NEW YORK (CNNMoney) — A sell-off on Wall Street gained momentum into the close Wednesday on rising worries over North Korea and comments that the Fed could start pulling back on its stimulus program this summer.
Earlier in the day, a weaker-than-forecast report about private sector job growth and sluggish growth in the services sector weighed on stocks.
The Dow Jones industrial average and S&P 500, which both finished at record highs a day earlier, slipped 0.8% and 1.1%, respectively. The Nasdaq also fell more than 1%.
North Korea threat: Investors were rattled after the Department of Defense announced that it was sending a land-based missile defense system to Guam to defend against possible North Korean ballistic missile launches.
Speaking at the National Defense University, Defense Secretary Chuck Hagel said North Korea presents "a real and clear danger and threat" to the United States.
"We are doing everything we can, working with the Chinese, others, to defuse that situation on the peninsula," said Hagel.
Fed ready to end bond buying? Investors also took a step back after San Francisco Federal Reserve Bank president John Williams said that if the economy improves, as he suspects it will, the Fed could start tapering its bond purchase program.
Williams said he expects to continue seeing a substantial improvement in the job market by this summer.
"If all goes as hoped, we could end the purchase program sometime late this year," William said, speaking in Los Angeles.
The Fed's stimulus measures, including its commitment to low interest rates and several rounds of bond buying, have been largely credited for fueling the stock market rally.
All about jobs: Payroll processing firm ADP reported Wednesday that the U.S private sector added 158,000 jobs in March. That was weaker than expected and comes just days ahead of the government's closely watched monthly jobs report.
On Friday, the Labor Department is slated to release the March jobs report ahead of the opening bell. Analysts expect the economy to have added 192,000 jobs last month, according to Briefing.com.

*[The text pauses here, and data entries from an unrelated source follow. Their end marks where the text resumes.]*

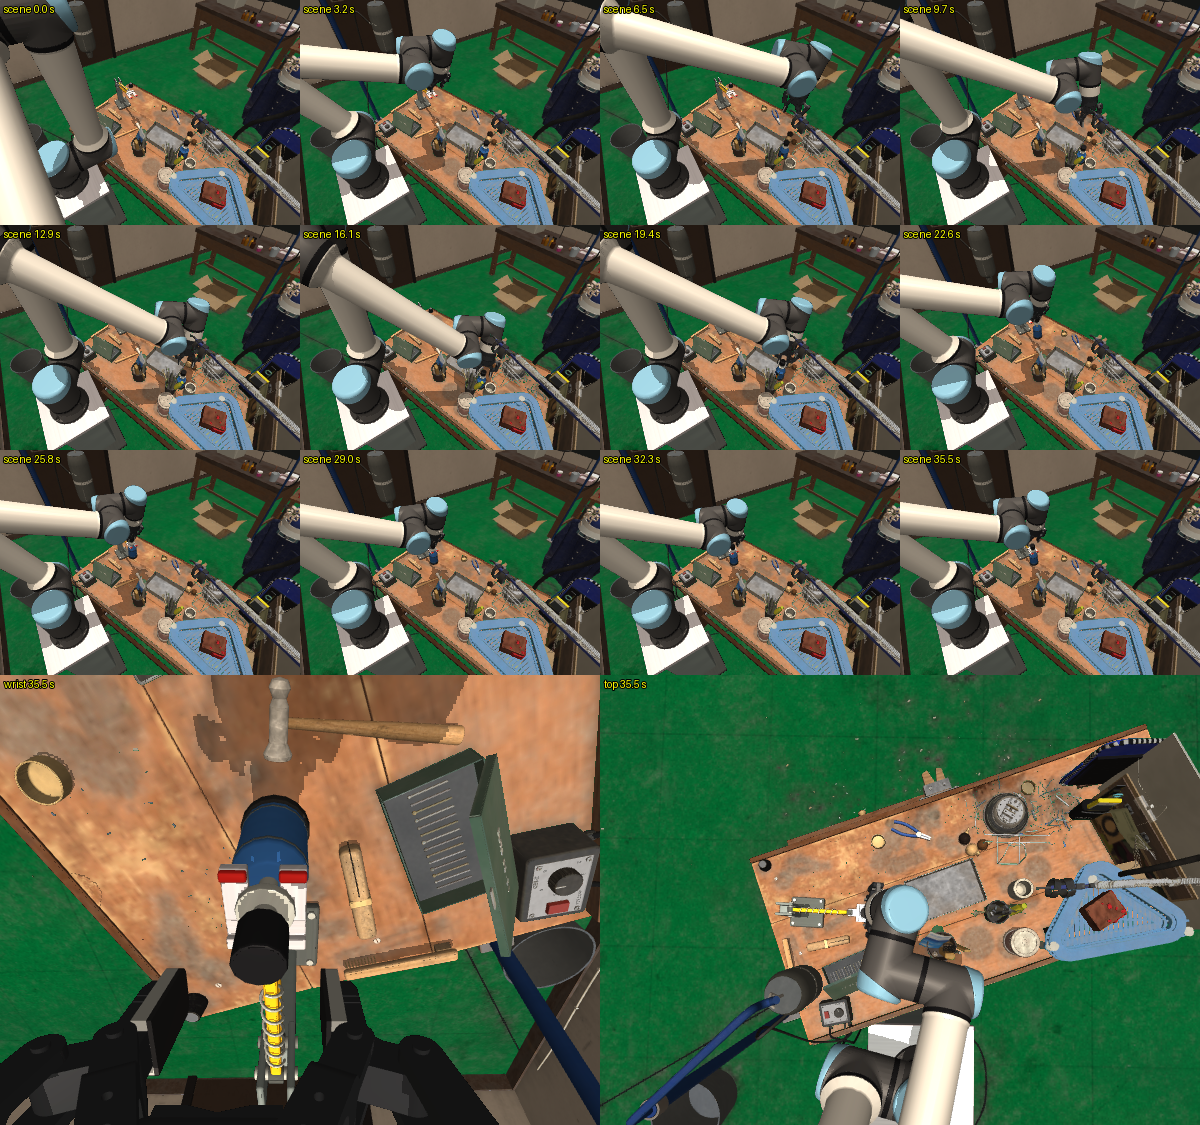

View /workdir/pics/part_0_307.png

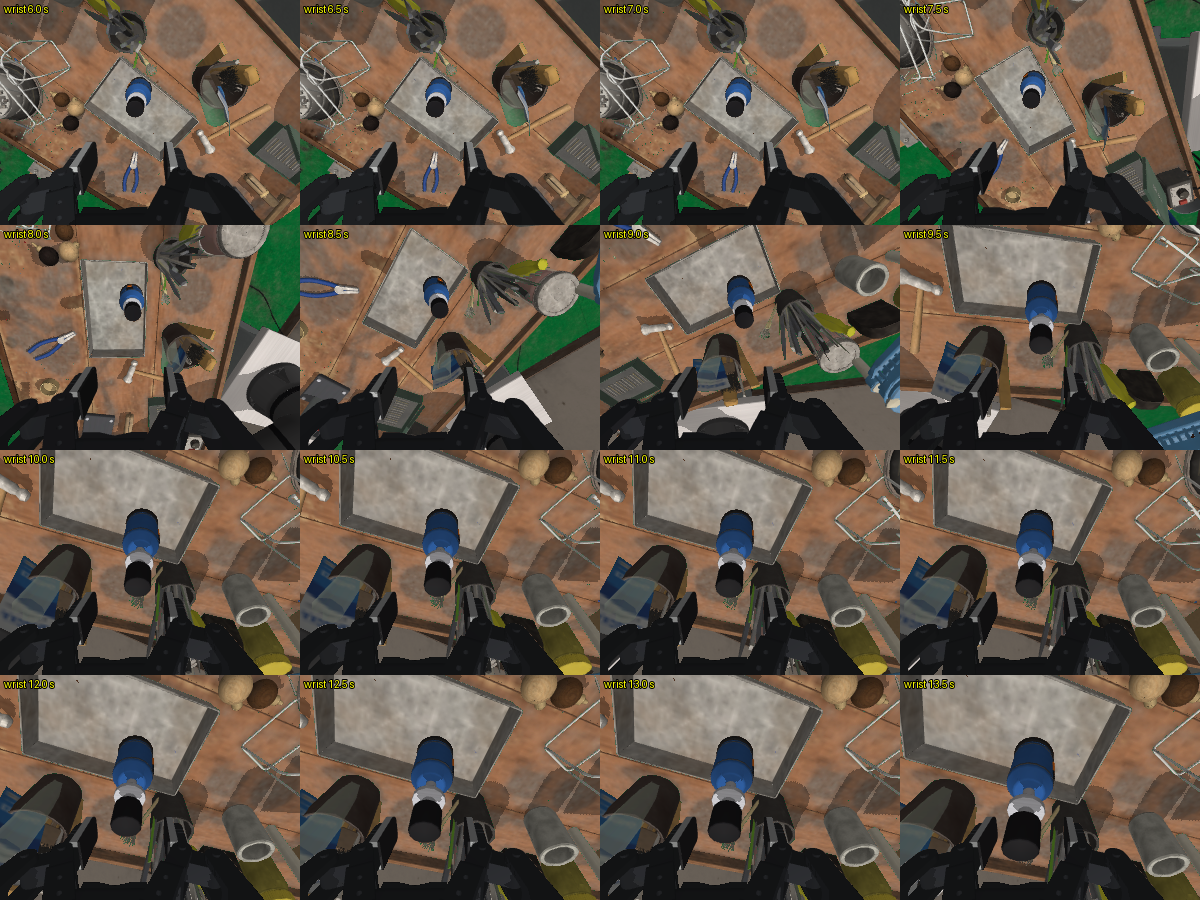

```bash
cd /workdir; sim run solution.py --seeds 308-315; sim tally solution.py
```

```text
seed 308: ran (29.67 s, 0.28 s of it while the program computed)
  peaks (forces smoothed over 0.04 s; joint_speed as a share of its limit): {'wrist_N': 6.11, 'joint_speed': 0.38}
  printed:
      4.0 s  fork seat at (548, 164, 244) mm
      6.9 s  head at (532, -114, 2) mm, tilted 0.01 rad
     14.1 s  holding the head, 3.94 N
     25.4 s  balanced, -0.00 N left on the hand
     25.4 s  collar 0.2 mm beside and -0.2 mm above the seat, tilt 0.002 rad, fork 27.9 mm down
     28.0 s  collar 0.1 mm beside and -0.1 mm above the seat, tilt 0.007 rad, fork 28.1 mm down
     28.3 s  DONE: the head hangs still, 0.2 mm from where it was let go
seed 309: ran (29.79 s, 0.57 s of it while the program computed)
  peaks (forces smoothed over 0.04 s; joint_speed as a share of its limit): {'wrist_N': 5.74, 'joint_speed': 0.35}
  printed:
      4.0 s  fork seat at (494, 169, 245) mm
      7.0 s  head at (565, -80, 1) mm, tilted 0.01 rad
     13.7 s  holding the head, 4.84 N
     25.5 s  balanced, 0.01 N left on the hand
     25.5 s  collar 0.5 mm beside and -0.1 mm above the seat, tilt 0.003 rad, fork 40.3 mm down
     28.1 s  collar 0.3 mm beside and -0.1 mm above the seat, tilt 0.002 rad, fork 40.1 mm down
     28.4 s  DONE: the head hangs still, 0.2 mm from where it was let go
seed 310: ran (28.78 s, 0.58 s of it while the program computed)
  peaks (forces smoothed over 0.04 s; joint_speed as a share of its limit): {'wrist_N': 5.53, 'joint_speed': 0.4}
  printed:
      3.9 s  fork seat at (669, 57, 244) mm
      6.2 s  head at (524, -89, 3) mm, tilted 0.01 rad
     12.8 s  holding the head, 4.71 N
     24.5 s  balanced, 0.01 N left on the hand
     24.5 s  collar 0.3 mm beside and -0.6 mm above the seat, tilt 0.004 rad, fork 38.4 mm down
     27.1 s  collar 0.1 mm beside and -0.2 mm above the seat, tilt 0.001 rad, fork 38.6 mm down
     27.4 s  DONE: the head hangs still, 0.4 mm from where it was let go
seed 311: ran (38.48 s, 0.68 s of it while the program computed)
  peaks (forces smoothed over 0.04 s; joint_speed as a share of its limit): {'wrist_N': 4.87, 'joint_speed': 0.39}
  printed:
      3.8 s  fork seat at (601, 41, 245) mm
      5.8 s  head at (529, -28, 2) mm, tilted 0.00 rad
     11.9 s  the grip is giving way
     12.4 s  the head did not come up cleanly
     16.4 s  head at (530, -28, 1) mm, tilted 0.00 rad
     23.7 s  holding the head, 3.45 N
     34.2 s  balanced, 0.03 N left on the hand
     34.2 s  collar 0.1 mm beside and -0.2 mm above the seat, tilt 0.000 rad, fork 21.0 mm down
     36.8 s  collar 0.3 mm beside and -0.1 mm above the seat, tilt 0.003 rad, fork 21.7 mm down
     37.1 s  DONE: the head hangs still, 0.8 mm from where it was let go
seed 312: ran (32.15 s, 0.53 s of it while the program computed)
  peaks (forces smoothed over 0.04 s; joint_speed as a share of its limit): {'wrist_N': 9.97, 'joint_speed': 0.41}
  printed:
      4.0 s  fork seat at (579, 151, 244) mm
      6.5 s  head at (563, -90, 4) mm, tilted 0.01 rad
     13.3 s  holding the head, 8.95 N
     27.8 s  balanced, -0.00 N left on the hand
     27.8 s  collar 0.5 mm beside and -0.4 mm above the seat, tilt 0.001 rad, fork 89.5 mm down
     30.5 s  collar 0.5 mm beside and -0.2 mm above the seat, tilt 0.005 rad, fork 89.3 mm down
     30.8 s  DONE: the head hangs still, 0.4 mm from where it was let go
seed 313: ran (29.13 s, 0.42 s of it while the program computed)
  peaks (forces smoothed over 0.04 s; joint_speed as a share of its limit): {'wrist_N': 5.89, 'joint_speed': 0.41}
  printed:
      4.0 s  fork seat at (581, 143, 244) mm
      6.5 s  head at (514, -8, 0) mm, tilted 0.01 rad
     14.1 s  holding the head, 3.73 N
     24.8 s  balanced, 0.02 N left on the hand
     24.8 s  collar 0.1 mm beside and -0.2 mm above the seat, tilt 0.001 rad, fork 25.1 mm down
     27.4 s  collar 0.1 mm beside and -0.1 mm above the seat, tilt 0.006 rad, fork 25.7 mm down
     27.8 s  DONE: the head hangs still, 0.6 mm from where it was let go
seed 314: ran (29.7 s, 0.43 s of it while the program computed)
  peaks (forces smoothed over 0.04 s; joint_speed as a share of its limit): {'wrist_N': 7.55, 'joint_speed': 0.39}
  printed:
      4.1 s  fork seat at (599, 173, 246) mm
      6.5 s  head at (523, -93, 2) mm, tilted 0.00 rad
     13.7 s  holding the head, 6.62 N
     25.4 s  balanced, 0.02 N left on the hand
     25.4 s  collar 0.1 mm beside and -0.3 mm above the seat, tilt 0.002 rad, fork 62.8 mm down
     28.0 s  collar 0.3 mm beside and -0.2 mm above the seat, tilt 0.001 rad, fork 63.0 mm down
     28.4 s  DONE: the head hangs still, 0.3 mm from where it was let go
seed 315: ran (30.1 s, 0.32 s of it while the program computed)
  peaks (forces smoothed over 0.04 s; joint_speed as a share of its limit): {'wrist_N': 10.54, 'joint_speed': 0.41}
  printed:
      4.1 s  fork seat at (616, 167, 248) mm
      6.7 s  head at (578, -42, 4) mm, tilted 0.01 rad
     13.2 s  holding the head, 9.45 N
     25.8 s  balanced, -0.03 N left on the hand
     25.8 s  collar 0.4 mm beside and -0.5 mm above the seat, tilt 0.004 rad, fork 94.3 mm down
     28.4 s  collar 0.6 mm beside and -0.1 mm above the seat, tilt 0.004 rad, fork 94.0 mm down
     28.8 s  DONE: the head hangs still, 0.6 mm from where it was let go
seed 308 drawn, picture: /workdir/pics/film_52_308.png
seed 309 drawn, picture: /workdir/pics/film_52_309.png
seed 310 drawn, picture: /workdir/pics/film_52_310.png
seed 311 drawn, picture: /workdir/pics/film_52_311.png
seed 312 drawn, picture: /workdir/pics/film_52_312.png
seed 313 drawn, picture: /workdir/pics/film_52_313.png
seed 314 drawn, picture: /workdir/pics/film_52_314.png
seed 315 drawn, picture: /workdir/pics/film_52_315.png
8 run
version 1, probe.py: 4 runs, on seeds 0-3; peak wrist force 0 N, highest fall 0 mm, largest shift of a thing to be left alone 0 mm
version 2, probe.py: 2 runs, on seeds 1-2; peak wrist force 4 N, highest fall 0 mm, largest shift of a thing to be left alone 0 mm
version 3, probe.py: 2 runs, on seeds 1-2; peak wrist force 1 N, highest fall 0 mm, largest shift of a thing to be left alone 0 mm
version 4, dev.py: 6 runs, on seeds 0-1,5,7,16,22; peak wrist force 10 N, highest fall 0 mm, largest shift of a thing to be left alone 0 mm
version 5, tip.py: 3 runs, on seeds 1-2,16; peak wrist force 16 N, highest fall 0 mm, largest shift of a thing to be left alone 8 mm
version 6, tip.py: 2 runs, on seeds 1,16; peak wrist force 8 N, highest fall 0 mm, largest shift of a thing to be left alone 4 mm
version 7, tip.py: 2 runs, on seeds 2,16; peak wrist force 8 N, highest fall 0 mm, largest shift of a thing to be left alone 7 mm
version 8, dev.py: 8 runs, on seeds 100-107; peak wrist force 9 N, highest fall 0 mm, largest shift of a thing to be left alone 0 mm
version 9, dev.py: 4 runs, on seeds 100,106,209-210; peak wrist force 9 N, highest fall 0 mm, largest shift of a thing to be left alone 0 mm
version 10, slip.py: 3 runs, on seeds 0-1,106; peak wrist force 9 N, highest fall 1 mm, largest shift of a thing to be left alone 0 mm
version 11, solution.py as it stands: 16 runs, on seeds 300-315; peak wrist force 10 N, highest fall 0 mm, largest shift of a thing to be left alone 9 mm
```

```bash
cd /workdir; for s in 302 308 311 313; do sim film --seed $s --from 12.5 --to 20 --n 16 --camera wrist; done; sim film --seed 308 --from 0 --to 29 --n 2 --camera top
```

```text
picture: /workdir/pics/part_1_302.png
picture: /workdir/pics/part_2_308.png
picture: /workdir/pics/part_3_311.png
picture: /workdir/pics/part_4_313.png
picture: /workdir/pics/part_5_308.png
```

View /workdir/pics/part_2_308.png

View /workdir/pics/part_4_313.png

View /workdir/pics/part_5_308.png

Meanwhile, the Institute for Supply Management's monthly report on growth in the service sector was also disappointing. The ISM Services index came in at 54.4 for March, marking the weakest pace of growth in seven months.
What's moving: Shares of Zynga shot up almost 15% after the online gaming firm announced it would soon launch its first real money games -- ZyngaPlusPoker and ZyngaPlusCasino -- in the U.K..
Monsanto shares rose after the company's profit and earnings topped expectations on strong sales of its biotech seeds.
Shares of ConAgra declined after the food producer said its quarterly profit tumbled 57% due to costs associated with its acquisition of Ralcorp.
J.C. Penney's shares edged lower. The company disclosed late Tuesday that it had slashed the pay of CEO Ron Johnson and other executives as the retailer continues to struggle.
Tesla shares dropped more than 7% as investors were underwhelmed by the electric car maker's announcement of a new financing option for buyers.
European markets finished lower, while Asian markets ended mixed. The Shanghai Composite and the Hang Seng lost 0.1%.
Meanwhile, the Nikkei added 3% as the Bank of Japan was expected to announce deflation fighting measures in its first meeting under the leadership of Haruhiko Kuroda.
The dollar declined against the euro, the British pound and the Japanese yen.
Oil and gold prices dropped more than 1%.
The price on the 10-year Treasury yield rose, pushing the yield down to 1.81% from 1.86% late Tuesday.